Fakta di atas menunjukkan kesadaran 'remaja gay' dan 'waria muda' untuk mencegah penularan HIV sangat rendah. Kondisinya kian runyam karena pemakai jasa waria yaitu laki-laki heteroseksual, dalam kehidupan sehari-hari mereka ini bisa sebagai seorang suami, pacar, selingkuhan, lajang atau duda, juga tidak mau memakai kondom jika kencan dengan waria.

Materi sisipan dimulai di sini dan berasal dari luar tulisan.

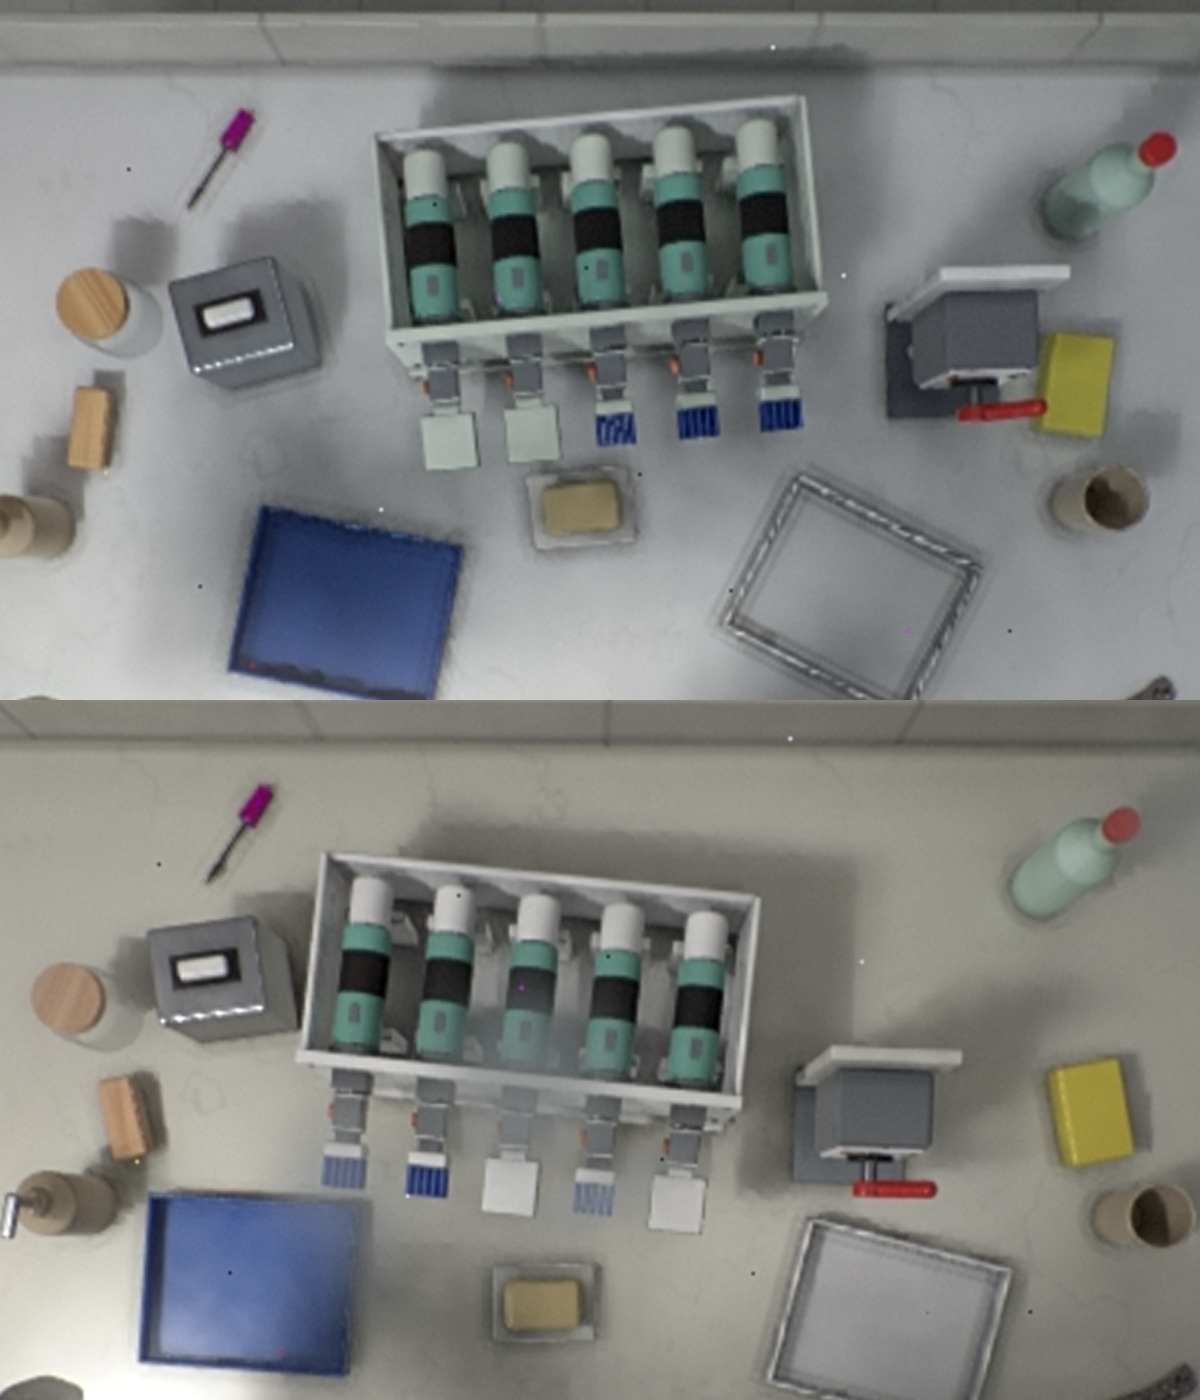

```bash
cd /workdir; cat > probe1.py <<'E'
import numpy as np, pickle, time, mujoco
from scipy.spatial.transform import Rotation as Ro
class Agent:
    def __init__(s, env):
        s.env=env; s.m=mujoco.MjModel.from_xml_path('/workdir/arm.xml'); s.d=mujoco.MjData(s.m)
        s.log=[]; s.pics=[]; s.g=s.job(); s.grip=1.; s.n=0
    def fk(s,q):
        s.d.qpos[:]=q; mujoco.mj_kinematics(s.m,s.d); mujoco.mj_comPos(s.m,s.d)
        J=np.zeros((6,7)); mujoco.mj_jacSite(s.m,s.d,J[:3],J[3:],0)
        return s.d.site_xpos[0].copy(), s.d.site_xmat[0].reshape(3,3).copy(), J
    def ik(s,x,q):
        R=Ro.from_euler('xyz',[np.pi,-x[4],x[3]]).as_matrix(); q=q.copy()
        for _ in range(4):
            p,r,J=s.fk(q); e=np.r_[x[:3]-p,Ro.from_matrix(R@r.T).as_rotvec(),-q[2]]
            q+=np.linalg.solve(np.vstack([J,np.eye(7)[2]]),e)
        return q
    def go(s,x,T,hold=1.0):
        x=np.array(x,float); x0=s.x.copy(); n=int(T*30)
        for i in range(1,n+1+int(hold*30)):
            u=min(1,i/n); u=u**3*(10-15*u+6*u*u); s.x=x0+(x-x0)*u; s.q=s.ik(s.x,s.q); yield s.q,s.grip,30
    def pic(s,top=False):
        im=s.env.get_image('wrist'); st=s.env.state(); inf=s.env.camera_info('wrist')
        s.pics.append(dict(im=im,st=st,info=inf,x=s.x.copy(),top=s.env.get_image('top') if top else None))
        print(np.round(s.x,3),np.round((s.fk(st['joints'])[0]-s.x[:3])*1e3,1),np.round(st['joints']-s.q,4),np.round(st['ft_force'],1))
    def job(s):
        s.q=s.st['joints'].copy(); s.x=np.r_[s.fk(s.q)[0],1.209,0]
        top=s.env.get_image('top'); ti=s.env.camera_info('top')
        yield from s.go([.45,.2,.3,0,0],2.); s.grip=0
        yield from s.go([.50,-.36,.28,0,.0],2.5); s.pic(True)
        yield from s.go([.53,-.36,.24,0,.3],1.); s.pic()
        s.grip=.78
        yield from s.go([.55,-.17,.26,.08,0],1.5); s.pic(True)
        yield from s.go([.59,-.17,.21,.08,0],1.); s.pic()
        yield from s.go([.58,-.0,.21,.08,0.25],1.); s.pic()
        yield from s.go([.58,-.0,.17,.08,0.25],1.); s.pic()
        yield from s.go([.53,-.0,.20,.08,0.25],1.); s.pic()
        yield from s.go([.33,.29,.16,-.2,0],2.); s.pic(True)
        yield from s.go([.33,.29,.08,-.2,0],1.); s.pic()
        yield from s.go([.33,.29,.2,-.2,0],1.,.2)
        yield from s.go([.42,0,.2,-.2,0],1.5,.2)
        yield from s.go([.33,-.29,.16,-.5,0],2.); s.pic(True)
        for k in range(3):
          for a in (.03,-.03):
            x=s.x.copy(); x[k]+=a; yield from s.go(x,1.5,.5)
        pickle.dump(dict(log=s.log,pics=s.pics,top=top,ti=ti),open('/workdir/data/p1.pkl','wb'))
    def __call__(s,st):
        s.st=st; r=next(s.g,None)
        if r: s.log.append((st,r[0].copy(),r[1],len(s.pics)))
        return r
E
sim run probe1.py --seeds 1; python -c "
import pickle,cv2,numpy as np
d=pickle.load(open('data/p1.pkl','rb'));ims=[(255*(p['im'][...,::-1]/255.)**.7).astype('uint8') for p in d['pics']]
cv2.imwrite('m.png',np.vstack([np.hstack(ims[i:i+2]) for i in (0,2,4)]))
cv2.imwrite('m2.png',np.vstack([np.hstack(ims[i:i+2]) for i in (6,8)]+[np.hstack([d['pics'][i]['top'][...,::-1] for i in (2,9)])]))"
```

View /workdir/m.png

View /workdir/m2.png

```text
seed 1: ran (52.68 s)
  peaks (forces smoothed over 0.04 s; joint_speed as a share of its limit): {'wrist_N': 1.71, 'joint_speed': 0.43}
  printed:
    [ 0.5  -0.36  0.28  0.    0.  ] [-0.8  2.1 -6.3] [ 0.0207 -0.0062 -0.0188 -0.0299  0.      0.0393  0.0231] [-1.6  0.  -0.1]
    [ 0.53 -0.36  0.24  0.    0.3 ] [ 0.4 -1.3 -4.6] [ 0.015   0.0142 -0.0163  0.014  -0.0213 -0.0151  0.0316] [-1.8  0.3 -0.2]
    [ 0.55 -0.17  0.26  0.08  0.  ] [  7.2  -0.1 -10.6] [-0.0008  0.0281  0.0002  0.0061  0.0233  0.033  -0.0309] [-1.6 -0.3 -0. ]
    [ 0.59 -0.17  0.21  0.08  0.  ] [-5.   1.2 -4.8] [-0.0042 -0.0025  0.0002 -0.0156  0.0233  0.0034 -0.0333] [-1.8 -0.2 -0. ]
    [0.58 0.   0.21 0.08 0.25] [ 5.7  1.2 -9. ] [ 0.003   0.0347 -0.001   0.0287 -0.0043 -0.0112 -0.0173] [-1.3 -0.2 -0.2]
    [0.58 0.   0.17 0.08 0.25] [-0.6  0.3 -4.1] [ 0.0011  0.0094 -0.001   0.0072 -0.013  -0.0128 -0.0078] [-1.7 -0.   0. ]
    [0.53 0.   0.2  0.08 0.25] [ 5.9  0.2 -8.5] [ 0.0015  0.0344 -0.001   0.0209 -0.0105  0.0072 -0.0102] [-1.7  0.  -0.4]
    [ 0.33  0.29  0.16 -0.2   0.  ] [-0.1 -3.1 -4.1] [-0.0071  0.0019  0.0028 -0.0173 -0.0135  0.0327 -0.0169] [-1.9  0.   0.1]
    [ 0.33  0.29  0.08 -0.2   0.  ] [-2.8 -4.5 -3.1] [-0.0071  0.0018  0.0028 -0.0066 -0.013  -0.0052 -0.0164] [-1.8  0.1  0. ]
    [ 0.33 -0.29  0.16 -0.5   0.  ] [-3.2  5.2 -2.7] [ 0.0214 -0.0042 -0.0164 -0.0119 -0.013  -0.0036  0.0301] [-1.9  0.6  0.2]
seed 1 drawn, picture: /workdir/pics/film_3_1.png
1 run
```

Maka, tidak mengherankan kalau kasus HIV/AIDS banyak terdeteksi pada waria. Lihat saja kasus HIV/AIDS pada waria di Jakarta ini. Tahun 2007 kasus HIV/AIDS terdeteksi pada 34 persen waria. Ini artinya satu dari tiga waria terinfeksi HIV. Kasus HIV/AIDS kebanyakan terdeteksi pada waria muda.
Di sisi lain laki-laki heteroseksual itu menjadi jembatan penyebaran HIV dari waria ke istri mereka. Itulah sebabnya kasus HIV/AIDS banyak terdeteksi pada ibu-ibu rumah tangga. Laporan terakhir menunjukkan 1.970 ibu rumah tangga di Indonesia terdeteksi mengidap HIV.
'Remaja gay' dan 'waria muda' itu biasanya melakukan hubungan seksual pertama dengan gay dan waria yang lebih tua (gay dan waria dewasa) dari mereka. Inilah salah satu faktor yang mendorong penularan HIV karena gay dan waria yang lebih tua dari mereka sudah lebih dahulu melakukan hubungan seksual dengan pasangan yang berganti-ganti.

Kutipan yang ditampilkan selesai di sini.